24. 完全な正解がないときは、より善い選択をする
Under the guidance of reason we should pursue the greater of two goods and the lesser of two evils.
理性の導きのもとでは、二つの善のうち大きいものを、二つの悪のうち小さいものを選ぶべきである。
出典:スピノザ『エチカ』第4部・命題65(英訳:R. H. M. Elwes、日本語訳は筆者訳)
現実の判断は、善か悪かの二択で終わらないことがあります。どちらにも負担があり、どちらも完全ではない。そのとき理性は、損失を比較し、より大きな善またはより小さな害を選ぶ働きをします。

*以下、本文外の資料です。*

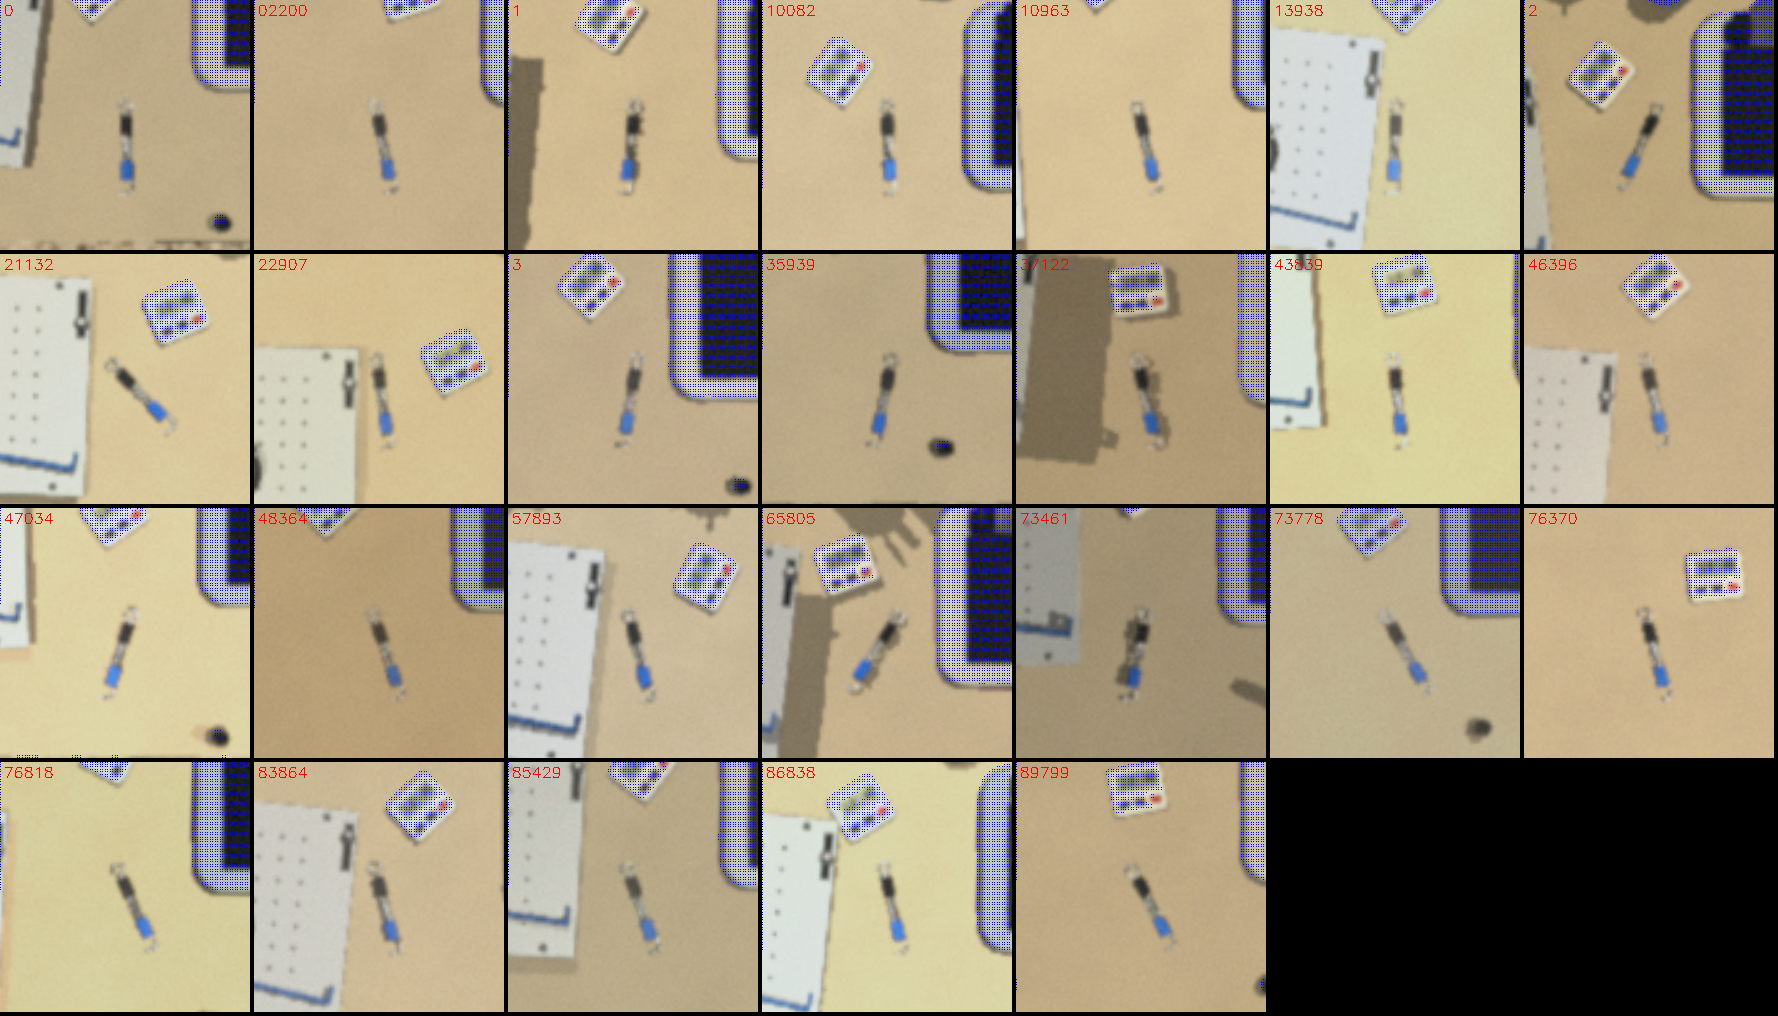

完璧主義で決められないときは、候補を二つに絞り、「一週間後の損失が小さいほう」を選ぶ方法があります。最善が不明でも、より善い一手は選べます。
25. 死への恐れより、生をどう使うかへ意識を戻す
A free man thinks of death least of all things; and his wisdom is a meditation not of death but of life.

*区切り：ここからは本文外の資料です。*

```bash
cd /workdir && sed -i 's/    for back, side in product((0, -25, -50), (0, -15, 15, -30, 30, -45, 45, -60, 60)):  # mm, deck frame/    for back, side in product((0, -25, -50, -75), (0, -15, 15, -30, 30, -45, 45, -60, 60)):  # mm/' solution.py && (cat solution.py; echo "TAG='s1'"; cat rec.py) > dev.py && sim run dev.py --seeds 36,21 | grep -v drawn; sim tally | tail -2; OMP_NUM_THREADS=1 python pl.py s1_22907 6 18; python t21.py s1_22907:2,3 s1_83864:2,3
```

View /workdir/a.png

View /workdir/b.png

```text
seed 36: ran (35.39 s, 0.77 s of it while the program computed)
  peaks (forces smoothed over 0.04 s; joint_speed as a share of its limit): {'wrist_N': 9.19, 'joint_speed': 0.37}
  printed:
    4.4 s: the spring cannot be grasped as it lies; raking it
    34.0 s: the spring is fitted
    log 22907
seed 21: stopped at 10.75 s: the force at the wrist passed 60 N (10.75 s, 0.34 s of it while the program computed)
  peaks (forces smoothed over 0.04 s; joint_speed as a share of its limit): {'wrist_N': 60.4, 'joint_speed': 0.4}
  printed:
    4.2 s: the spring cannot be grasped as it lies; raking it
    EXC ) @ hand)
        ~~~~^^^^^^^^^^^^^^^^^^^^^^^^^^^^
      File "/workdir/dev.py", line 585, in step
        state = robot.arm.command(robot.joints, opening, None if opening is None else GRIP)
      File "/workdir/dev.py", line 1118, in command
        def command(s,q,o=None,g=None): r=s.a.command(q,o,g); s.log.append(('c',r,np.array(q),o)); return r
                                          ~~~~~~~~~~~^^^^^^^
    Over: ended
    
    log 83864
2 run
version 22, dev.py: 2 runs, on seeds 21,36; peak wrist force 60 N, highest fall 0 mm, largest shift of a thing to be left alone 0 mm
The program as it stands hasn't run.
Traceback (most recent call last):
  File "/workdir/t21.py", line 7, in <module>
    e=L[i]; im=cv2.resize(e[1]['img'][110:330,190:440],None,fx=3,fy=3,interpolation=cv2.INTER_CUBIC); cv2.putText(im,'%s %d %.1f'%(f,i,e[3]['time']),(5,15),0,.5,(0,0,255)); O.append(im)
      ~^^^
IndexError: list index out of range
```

自由な人が最も考えないものは死であり、その知恵は死についてではなく、生についての省察である。
出典:スピノザ『エチカ』第4部・命題67(英訳:R. H. M. Elwes、日本語訳は筆者訳)
死を忘れよという意味ではありません。避けられない終わりへの恐怖に支配されるより、今の生を理解し、活動することへ知恵を向ける姿勢です。人生の有限性は、今日の選択を明確にします。
未来の不安が膨らんだら、今日の残り時間で終えられることを一つ選んでみてください。たとえば一ページ読む、家族へ一言伝える。生について考えるとは、生の側で一つ行動することでもあります。
今日の小さな一歩:今日の残り時間で終えられることを一つ選ぶ。
知ることと生きることを深めるスピノザの名言
26. 抽象論から離れ、具体的なものを深く知る
The more we understand particular things, the more do we understand God.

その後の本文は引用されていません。